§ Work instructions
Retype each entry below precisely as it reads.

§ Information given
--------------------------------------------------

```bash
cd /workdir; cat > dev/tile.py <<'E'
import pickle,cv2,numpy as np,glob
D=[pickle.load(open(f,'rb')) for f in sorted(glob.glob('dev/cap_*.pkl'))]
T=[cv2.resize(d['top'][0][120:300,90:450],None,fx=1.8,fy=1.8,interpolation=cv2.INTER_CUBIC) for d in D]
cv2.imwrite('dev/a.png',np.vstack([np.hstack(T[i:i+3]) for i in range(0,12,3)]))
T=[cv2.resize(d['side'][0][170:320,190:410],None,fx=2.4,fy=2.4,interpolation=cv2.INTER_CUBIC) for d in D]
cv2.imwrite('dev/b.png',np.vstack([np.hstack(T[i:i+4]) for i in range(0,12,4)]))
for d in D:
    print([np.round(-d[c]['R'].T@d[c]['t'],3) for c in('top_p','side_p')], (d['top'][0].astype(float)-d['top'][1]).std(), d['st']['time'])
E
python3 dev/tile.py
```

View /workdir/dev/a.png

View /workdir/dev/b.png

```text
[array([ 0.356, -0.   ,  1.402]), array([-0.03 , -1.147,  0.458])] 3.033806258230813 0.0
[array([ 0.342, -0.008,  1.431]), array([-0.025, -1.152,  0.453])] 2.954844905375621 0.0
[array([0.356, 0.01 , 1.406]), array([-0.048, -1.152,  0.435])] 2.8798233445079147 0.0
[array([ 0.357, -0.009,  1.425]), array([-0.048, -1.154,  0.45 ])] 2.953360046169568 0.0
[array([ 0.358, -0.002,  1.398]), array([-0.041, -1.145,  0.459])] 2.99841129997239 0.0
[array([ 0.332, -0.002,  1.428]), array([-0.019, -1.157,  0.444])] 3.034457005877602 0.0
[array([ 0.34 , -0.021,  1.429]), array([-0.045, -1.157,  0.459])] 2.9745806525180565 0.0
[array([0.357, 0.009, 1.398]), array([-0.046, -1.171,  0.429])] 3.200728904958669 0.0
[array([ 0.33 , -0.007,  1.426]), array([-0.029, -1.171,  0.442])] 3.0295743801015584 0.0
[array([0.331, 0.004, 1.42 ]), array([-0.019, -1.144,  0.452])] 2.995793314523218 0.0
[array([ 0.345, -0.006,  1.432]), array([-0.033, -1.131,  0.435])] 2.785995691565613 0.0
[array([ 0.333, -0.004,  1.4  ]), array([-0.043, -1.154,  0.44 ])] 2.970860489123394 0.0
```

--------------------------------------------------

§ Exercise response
```bash
cd /workdir; cat > dev/tile.py <<'E'
import pickle,cv2,numpy as np,glob
D=[pickle.load(open(f,'rb')) for f in sorted(glob.glob('dev/cap_*.pkl'))]
T=[cv2.resize(d['top'][0][120:300,90:450],None,fx=1.8,fy=1.8,interpolation=cv2.INTER_CUBIC) for d in D]
cv2.imwrite('dev/a.png',np.vstack([np.hstack(T[i:i+3]) for i in range(0,12,3)]))
T=[cv2.resize(d['side'][0][170:320,190:410],None,fx=2.4,fy=2.4,interpolation=cv2.INTER_CUBIC) for d in D]
cv2.imwrite('dev/b.png',np.vstack([np.hstack(T[i:i+4]) for i in range(0,12,4)]))
for d in D:
    print([np.round(-d[c]['R'].T@d[c]['t'],3) for c in('top_p','side_p')], (d['top'][0].astype(float)-d['top'][1]).std(), d['st']['time'])
E
python3 dev/tile.py
```

View /workdir/dev/a.png

View /workdir/dev/b.png

```text
[array([ 0.356, -0.   ,  1.402]), array([-0.03 , -1.147,  0.458])] 3.033806258230813 0.0
[array([ 0.342, -0.008,  1.431]), array([-0.025, -1.152,  0.453])] 2.954844905375621 0.0
[array([0.356, 0.01 , 1.406]), array([-0.048, -1.152,  0.435])] 2.8798233445079147 0.0
[array([ 0.357, -0.009,  1.425]), array([-0.048, -1.154,  0.45 ])] 2.953360046169568 0.0
[array([ 0.358, -0.002,  1.398]), array([-0.041, -1.145,  0.459])] 2.99841129997239 0.0
[array([ 0.332, -0.002,  1.428]), array([-0.019, -1.157,  0.444])] 3.034457005877602 0.0
[array([ 0.34 , -0.021,  1.429]), array([-0.045, -1.157,  0.459])] 2.9745806525180565 0.0
[array([0.357, 0.009, 1.398]), array([-0.046, -1.171,  0.429])] 3.200728904958669 0.0
[array([ 0.33 , -0.007,  1.426]), array([-0.029, -1.171,  0.442])] 3.0295743801015584 0.0
[array([0.331, 0.004, 1.42 ]), array([-0.019, -1.144,  0.452])] 2.995793314523218 0.0
[array([ 0.345, -0.006,  1.432]), array([-0.033, -1.131,  0.435])] 2.785995691565613 0.0
[array([ 0.333, -0.004,  1.4  ]), array([-0.043, -1.154,  0.44 ])] 2.970860489123394 0.0
```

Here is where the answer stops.